Ana de Armas, Craig’s co-star in “Knives Out,” plays an operative who seems overmatched by the assignment but turns out to be terrific, a screwball heroine lost, but found, in a Bond picture. Here, too, Lashana Lynch enters the action in the Cuba scenes (something to do with Blofeld and SPECTRE and mass killings at a birthday party) as 007′s MI6 colleague. The women truly register on the movie’s radar in a way that’s unusual for this series, even among the better Craig-as-Bond years.

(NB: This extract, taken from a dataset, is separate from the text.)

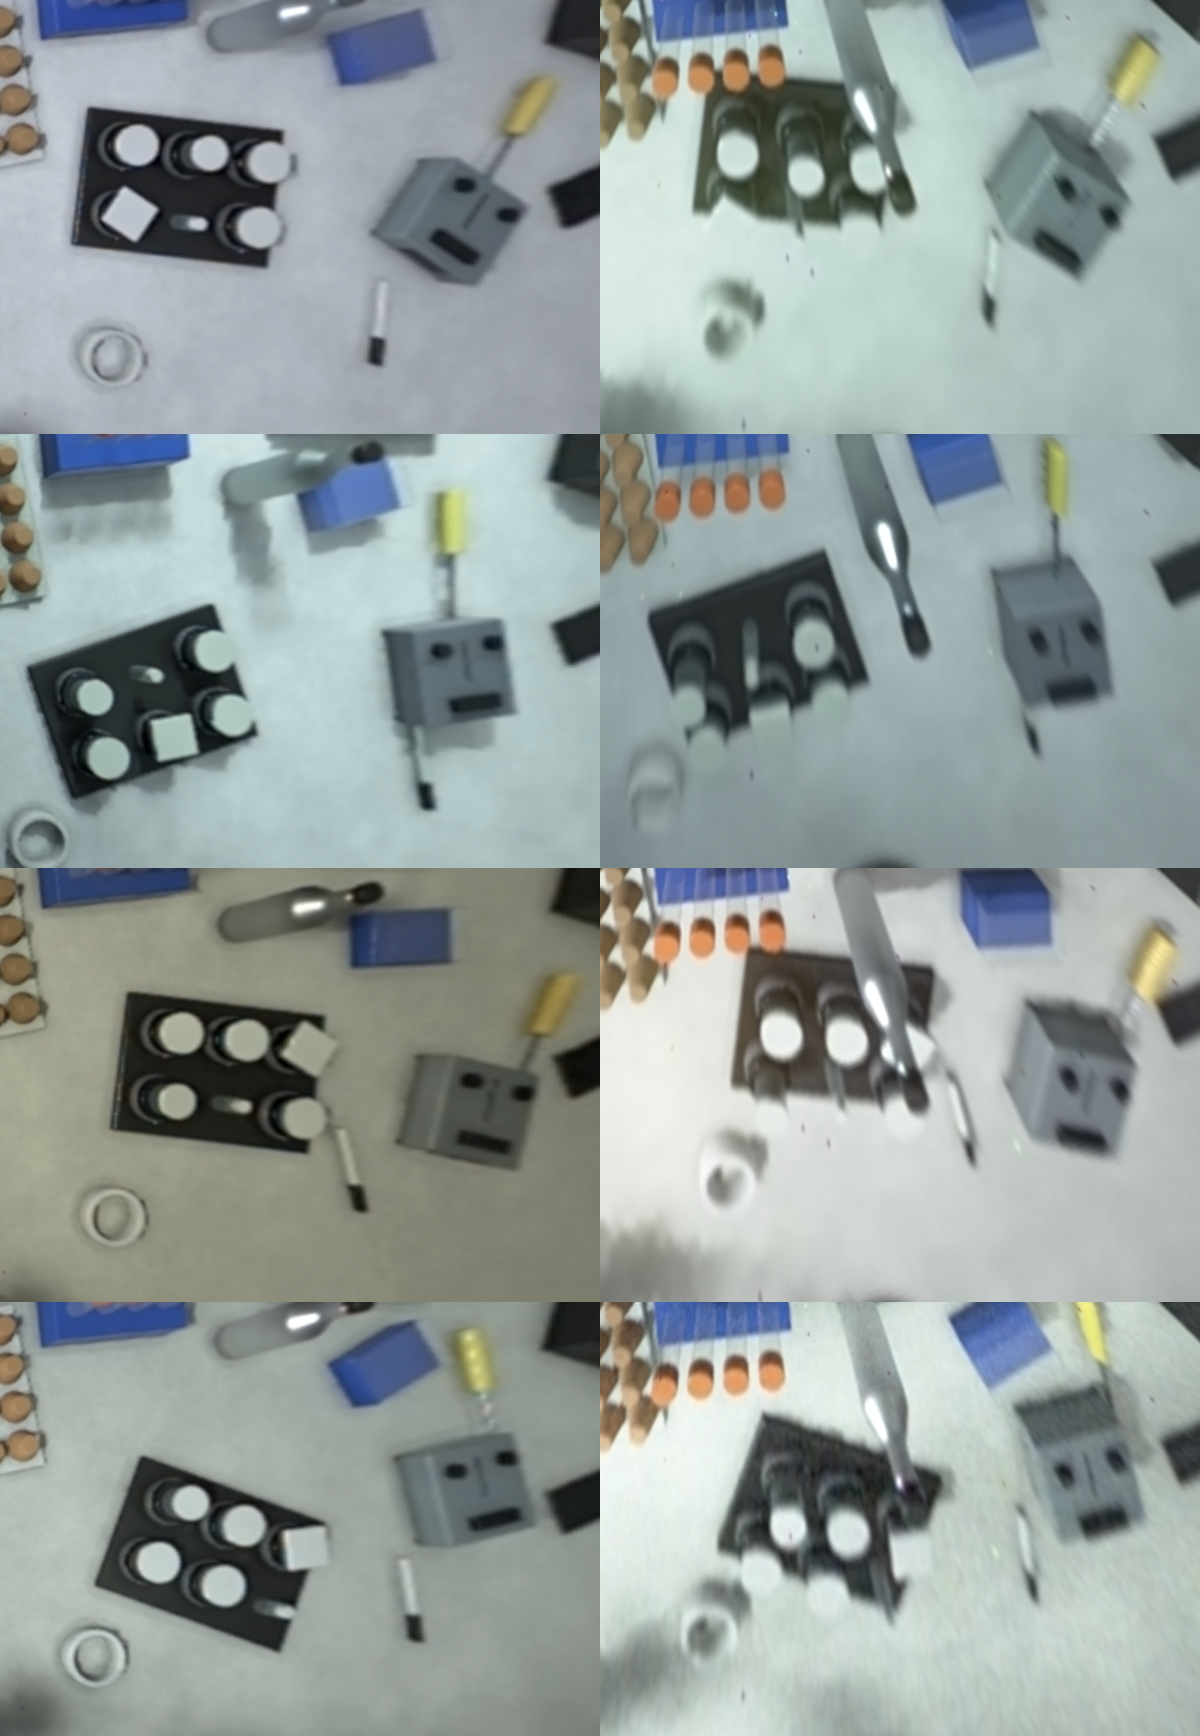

Anytime a screen Bond chugs past the age of 50, the old-man “dinosaur” references commence, and “No Time to Die” does its duty. One scene featuring the now-incarcerated Blofeld (Christoph Waltz) has him tauntingly referring to Bond and himself as “old men” stuck in their respective New World Order roles. The spy games have gone on a while for both. As a commercial action filmmaker for hire, Fukunaga is trying, and mostly succeeding, to run with that idea, while leaning into the script’s meaner, heavier, rougher stretches, particularly in the final 40 minutes or so. (The first half of the movie’s considerably more fun.)

Bond of course will be back, as the end credits remind us. As the movie itself reminds us — twice, in a bit of office politicking involving 007′s official designation once he slumps out of retirement — “it’s just a number.” Well, that’s a lie, just as for many characters in “No Time to Die,” the title lies like a Connery-era Bond girl on a bearskin rug. My own moviegoing history with Bond started with Roger Moore and the inarguably racist and inarguably popular “Live and Let Die,” at age 12. I remember my parents getting a sitter three years earlier so they could see “Diamonds Are Forever.” I remember seeing “The Spy Who Loved Me” with my dad a few years later. (It’s the best of the Moore outings.) I remember seeing Craig in “Casino Royale” 15 years ago and feeling gratified that we were back on planet Earth, with relatively human-scaled crises. (What is testicle-smashing if not a human-scaled crisis?)

As a culture, we’re hardly ready to say goodbye to all this. I appreciate director Fukunaga’s confident, swank handling of the action, and his juggling of tones. Transitional shots such as the enemy agents descending a London skyscraper exterior are pure visual class. Bond coming out of retirement in “No Time to Die” coincides somewhat awkwardly with Craig stuck on the runway of his own Bond retirement party for nearly two years longer than expected. But as bittersweet farewells go, this one’s quite good. Also, in a pandemic when many of us are still working at home, isn’t it nice to imagine bumping into Naomie Harris’s Moneypenny or Ralph Fiennes’s M, that old basset hound, in the hallways on the way to lunch?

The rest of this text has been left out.